The early idea came from starting an 'anti-agency' where we positioned ourselves as an extension of our clients, working with them in a fractional capacity but serving as a trusted partner of the business and advising on unbiased, holistic marketing strategy. We had both been burnt by shady practices of less-than-desirable agencies we've worked with and for, and we set out to provide a marketing agency that could do it all. We brainstormed all the possible things we could do for our future clients, created a business plan, registered the business, had our technology set up, created a website, launched it on a couple of social media channels, and waited for the business to start rolling in.

That was our first mistake, and one that we work with clients on not making as it's a huge marketing no-no - we were trying to be all things to all people. After not having our phones ring off the hook like we expected they would, we started networking like crazy. Thanks to some incredible people in our network making priceless introductions, we began meeting with people who we had the opportunity to pitch our services to. In our early pitch meetings, we said that we could do it all, resulting in confused prospects unsure of exactly what we could do for them. It was a necessary exercise in networking, speaking to as many people as possible to find out what type of support they could benefit from, and tailoring our offering towards that - "finding the intersection between our expertise and what our market is looking for" is how I put it - and amazingly, after some back and forth, some of these meetings eventually led to proposals and then clients.

Now, 6 months in, much to our relief, our focus has shifted from predominantly prospecting to predominantly project and retainer based work for a diverse and exciting array of clients. And, in true start-up fashion, while it was a significant financial adjustment for both of us as we moved from comfortable executive salaries to working for every dollar that comes in, we couldn't be prouder of the growth trajectory we've seen in 6 months and couldn't be more appreciative of the contacts we've made. We've been exposed to the inner-workings of many different businesses, worked with some amazing business owners, and have built our own business the way we want it, and it's working.

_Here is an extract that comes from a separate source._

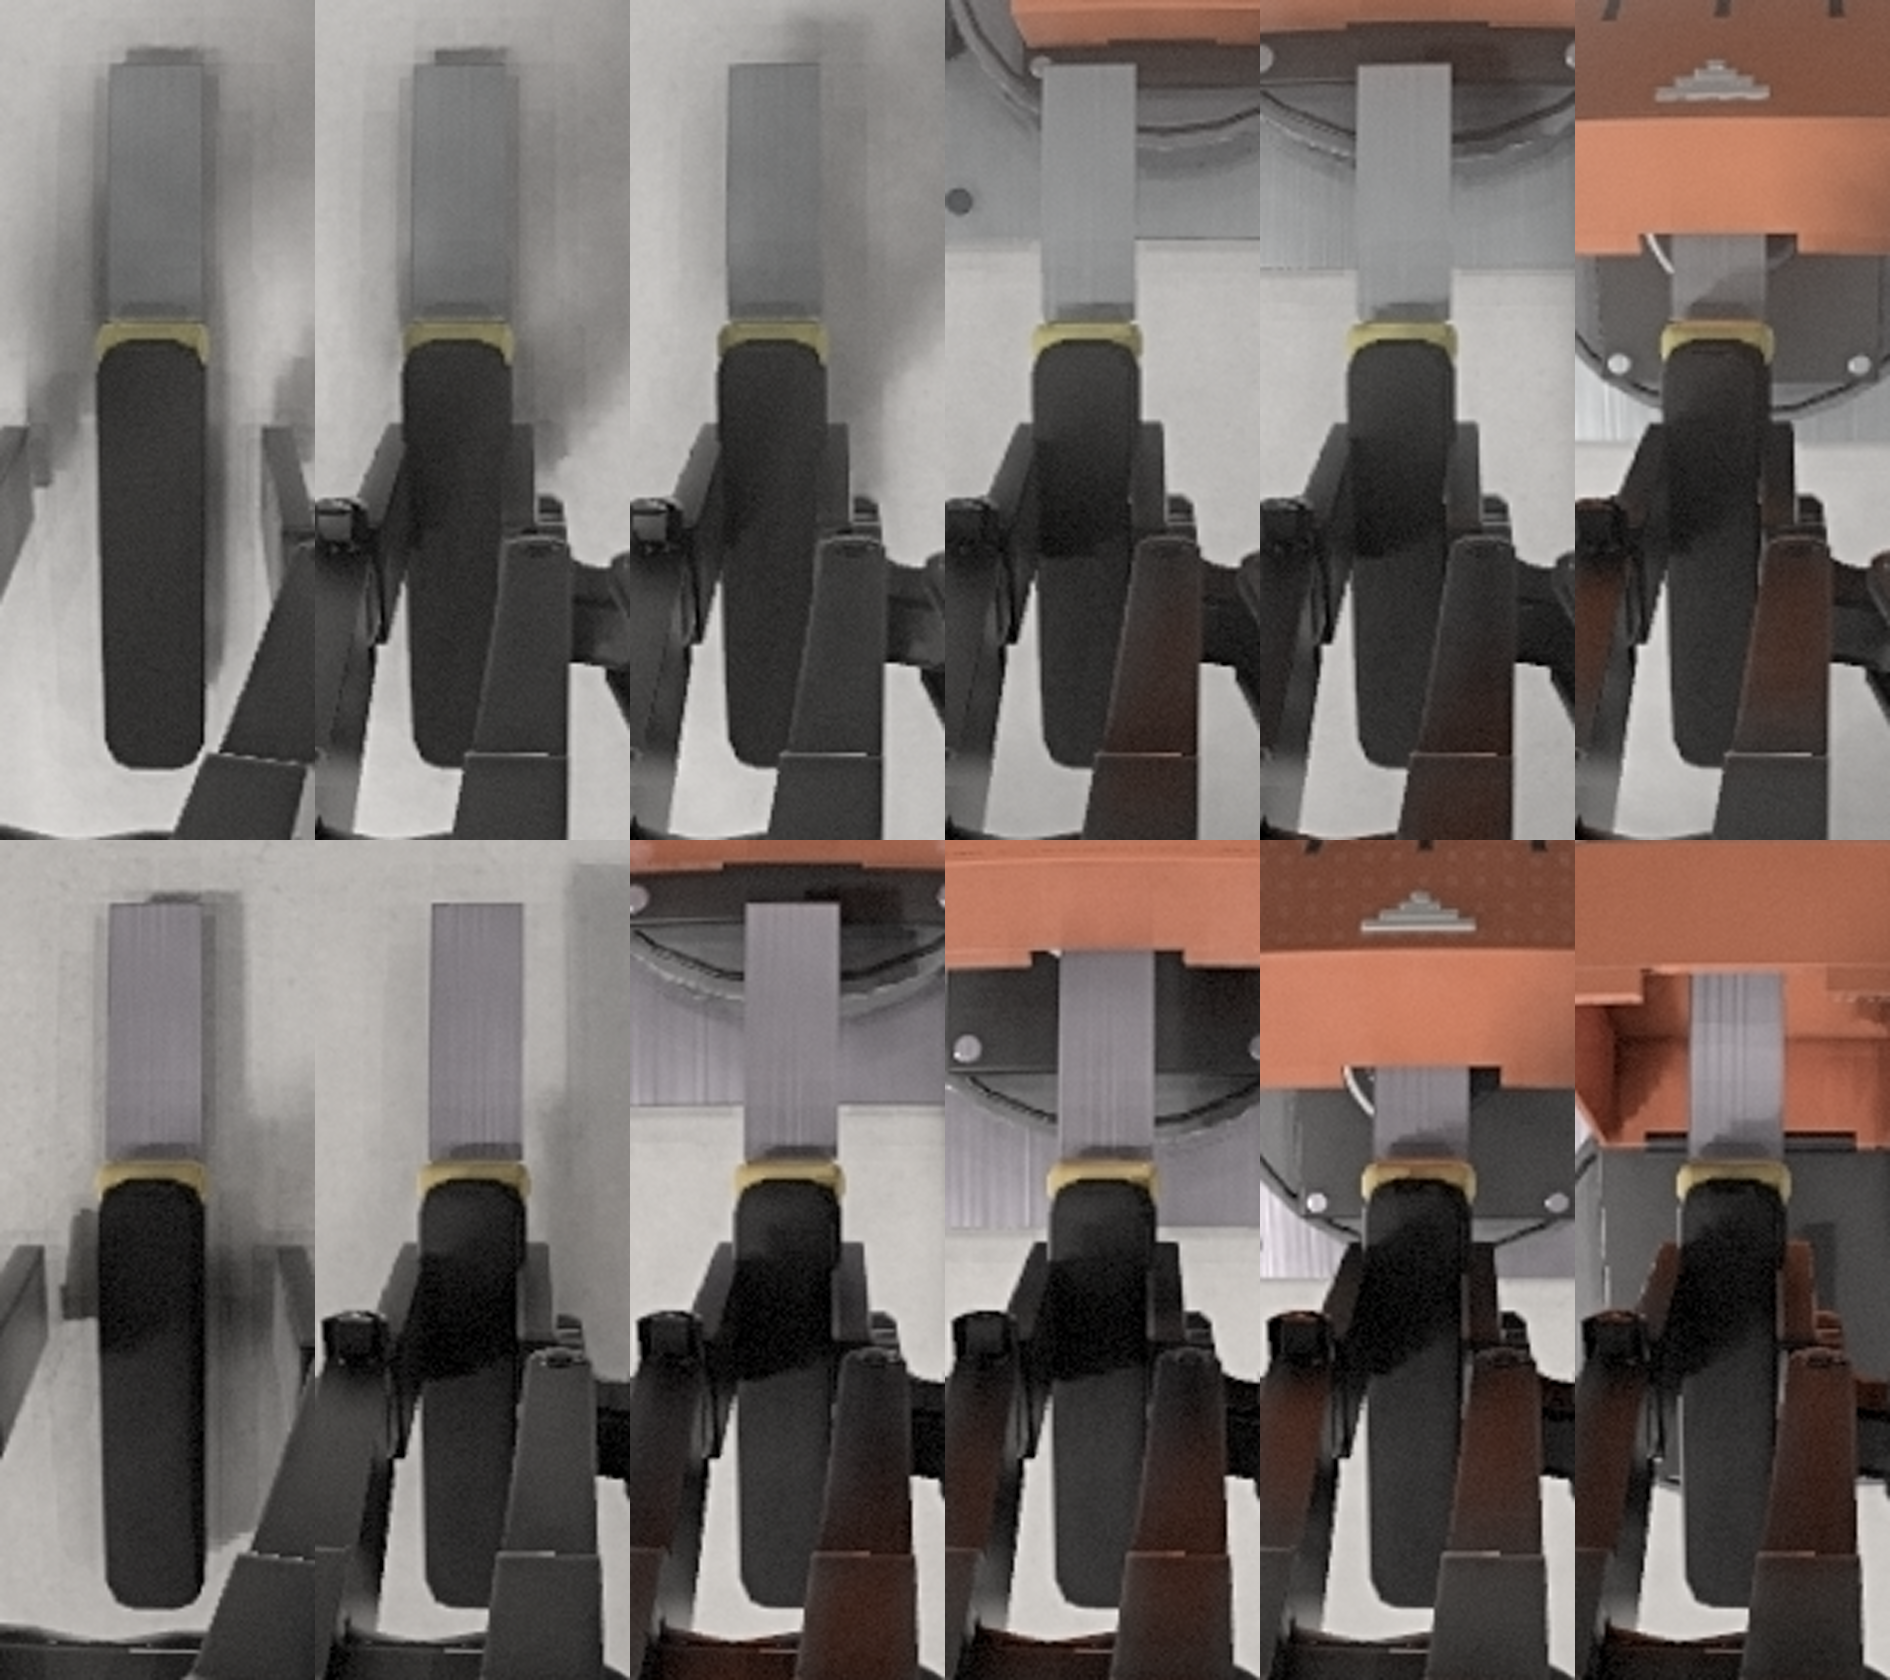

Advice for budding entrepreneurs

To anyone else thinking of taking the plunge into starting your own business, I think there's no better time than now and I wouldn't change my experience for the world. But, here are some of the things I've learnt along the way that might help you.

1. It's really hard work, and it doesn't stop

I worked really hard and really long hours at my full-time job, and I know most other people do too so I'm not discounting that, but running your own business is something else. There's a direct correlation between what you spend your time on and your livelihood, and as a start-up there are many times where you have no idea if you're focussed on the right thing, resulting in so many ups and downs (often in the same day) and time spent questioning your decision to move away from that stable monthly salary to put yourself through starting a business. It gets better, and will hopefully be worth it in the end, but I don't want to sugarcoat it.

2. Do your homework

Firstly, know what you can offer that is valuable, and then find out if people are willing to pay you to do it. It sounds like common sense but you'll expedite the early stages of fumbling around and not making much money by spending enough time doing your due diligence and then putting yourself or your business out there that way.

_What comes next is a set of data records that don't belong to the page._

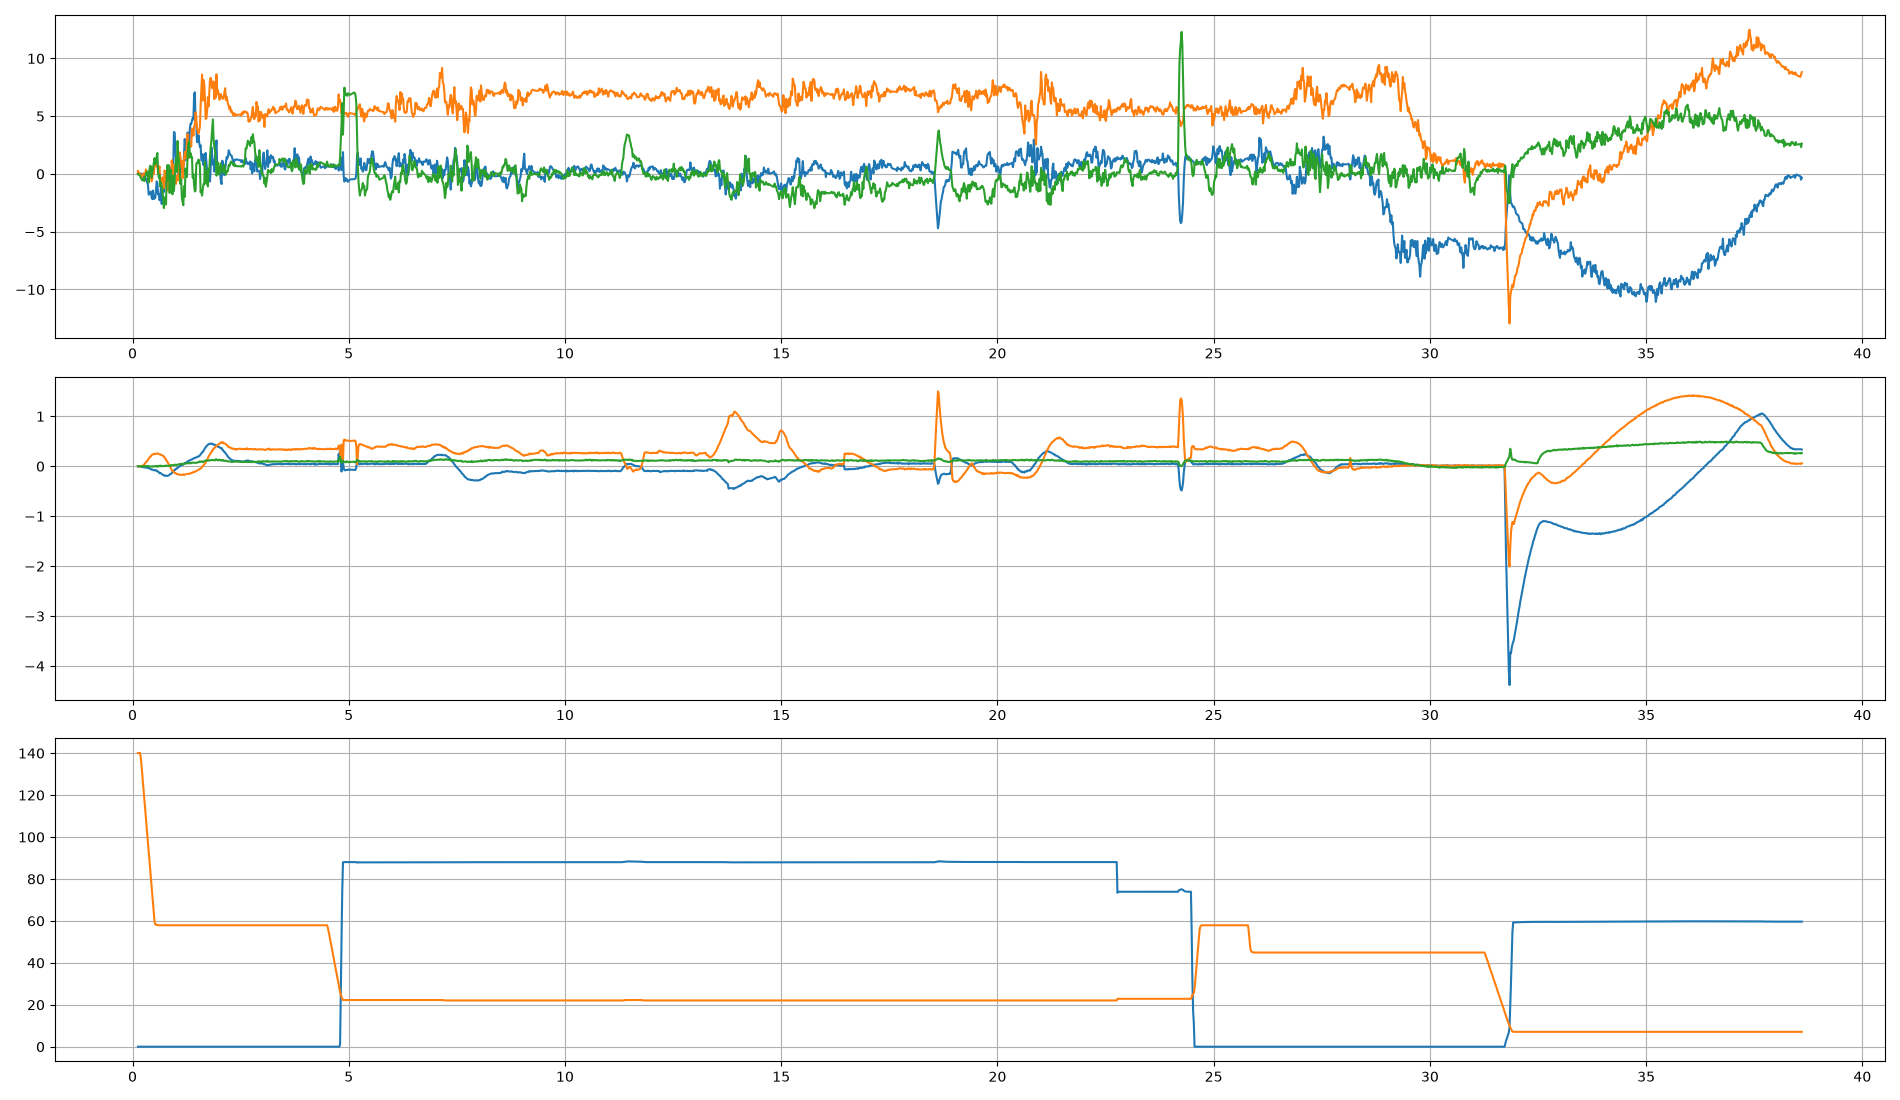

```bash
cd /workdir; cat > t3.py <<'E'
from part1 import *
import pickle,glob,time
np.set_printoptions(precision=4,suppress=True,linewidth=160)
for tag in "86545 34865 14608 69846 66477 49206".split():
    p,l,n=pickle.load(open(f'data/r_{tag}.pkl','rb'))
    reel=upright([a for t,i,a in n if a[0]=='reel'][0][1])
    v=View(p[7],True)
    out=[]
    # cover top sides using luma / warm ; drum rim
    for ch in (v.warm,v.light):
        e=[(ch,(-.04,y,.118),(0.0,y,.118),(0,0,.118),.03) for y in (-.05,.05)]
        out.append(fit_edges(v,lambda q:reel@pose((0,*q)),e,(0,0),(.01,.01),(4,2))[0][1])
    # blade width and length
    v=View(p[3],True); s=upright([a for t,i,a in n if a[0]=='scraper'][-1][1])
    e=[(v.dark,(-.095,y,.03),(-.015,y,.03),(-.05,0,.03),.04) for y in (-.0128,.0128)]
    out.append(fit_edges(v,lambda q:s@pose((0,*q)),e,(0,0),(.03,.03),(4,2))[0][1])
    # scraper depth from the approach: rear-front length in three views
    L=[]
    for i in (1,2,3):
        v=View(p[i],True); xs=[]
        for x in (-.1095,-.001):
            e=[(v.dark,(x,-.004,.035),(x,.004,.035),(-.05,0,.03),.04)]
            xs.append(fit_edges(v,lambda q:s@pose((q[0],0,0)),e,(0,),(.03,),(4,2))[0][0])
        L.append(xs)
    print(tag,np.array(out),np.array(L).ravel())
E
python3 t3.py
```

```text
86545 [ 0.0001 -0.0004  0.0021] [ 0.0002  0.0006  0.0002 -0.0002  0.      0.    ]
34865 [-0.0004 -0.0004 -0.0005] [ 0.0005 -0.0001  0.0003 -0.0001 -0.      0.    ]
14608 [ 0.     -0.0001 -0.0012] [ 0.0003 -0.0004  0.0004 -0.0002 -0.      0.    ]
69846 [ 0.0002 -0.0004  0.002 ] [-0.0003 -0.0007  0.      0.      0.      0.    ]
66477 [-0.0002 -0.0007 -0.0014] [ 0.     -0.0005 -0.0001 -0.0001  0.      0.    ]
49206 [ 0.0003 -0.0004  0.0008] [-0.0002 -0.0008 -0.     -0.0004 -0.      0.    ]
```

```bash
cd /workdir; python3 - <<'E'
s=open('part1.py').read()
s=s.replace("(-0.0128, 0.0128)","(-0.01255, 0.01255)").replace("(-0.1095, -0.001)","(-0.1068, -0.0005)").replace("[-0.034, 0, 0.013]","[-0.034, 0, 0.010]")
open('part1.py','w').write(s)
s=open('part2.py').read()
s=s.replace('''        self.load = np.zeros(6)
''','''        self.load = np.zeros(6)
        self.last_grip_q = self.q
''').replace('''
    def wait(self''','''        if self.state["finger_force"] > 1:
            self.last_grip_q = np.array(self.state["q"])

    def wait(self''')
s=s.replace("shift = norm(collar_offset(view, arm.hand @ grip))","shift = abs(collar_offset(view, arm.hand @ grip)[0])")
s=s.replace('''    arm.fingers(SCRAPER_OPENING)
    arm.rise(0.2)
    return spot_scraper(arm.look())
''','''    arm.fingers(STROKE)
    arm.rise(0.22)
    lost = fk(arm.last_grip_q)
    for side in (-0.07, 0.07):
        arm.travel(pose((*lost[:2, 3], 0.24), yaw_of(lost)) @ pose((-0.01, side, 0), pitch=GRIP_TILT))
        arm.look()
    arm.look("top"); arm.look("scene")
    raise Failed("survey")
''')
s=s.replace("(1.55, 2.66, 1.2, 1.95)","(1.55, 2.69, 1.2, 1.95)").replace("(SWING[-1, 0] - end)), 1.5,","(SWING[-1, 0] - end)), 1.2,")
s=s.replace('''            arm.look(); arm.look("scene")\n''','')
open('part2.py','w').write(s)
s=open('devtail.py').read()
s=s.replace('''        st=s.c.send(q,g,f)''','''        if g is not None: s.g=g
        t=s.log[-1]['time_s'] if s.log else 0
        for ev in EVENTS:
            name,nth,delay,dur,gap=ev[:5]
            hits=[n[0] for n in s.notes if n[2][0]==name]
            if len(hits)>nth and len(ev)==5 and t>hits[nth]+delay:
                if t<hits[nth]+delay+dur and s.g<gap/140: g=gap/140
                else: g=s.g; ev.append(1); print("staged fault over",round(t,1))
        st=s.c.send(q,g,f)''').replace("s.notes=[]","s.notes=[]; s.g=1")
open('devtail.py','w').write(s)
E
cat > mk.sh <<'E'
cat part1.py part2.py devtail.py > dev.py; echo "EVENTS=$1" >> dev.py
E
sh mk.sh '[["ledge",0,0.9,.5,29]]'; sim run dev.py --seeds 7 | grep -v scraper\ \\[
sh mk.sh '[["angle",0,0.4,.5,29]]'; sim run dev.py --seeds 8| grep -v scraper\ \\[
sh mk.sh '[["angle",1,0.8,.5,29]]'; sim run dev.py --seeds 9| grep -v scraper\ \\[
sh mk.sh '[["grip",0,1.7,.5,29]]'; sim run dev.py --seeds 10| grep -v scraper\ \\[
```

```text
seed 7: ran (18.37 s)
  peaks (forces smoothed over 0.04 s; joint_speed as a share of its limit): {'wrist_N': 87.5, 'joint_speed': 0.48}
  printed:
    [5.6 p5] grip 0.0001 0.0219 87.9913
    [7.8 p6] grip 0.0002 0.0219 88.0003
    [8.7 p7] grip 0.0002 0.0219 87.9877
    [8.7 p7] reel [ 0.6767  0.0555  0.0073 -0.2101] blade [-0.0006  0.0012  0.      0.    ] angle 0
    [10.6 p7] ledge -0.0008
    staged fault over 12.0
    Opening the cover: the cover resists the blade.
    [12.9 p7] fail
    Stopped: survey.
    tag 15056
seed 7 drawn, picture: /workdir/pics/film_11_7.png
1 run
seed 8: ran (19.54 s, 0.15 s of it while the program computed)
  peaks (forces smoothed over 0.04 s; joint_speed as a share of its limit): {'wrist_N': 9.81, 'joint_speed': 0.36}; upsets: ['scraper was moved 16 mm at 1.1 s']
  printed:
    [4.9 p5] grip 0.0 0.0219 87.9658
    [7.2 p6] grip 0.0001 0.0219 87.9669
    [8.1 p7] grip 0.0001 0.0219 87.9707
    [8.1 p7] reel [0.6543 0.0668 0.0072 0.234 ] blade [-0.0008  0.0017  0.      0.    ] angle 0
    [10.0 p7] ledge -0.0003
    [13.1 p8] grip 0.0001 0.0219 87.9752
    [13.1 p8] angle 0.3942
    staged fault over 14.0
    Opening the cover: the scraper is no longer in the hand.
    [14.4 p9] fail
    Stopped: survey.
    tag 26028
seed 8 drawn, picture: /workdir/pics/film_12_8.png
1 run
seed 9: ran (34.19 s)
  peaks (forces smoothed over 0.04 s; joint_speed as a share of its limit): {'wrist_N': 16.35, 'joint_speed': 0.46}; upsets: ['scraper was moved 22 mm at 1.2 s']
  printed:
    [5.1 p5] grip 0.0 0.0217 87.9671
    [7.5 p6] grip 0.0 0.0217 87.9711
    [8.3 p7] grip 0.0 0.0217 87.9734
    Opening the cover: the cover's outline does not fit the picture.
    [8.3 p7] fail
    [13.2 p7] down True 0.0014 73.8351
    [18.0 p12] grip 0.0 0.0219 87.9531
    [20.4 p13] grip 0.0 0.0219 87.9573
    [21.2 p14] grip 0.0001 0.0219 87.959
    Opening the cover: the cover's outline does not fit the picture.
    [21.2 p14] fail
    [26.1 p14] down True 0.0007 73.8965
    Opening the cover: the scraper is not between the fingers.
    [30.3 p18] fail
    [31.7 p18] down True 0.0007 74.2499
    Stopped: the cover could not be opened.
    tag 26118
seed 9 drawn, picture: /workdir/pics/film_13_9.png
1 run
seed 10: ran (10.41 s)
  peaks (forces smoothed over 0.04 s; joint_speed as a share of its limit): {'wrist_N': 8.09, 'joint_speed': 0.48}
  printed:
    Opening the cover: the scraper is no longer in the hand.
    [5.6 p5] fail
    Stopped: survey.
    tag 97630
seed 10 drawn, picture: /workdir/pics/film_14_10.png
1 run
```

3. It's what you know and who you know

Without the connections that people in our extended network made for us, we wouldn't be in business today. The outpouring of support in the form of introductions, referrals, and generally people taking a chance on us, has been such an amazing example of humanity for us. We've had an overwhelming amount of support from amazing people, ranging from some of our closest friends and family giving us work through to distant connections going out of their way to vouch for us, and we couldn't be more grateful.

Author

Aaron Stubbings

Aaron Stubbings

Bachelor of Business (Marketing) Alumnus with over 10 years experience working in a corporate Marketing role and now the Co-Founder & Director of Ripp Marketing.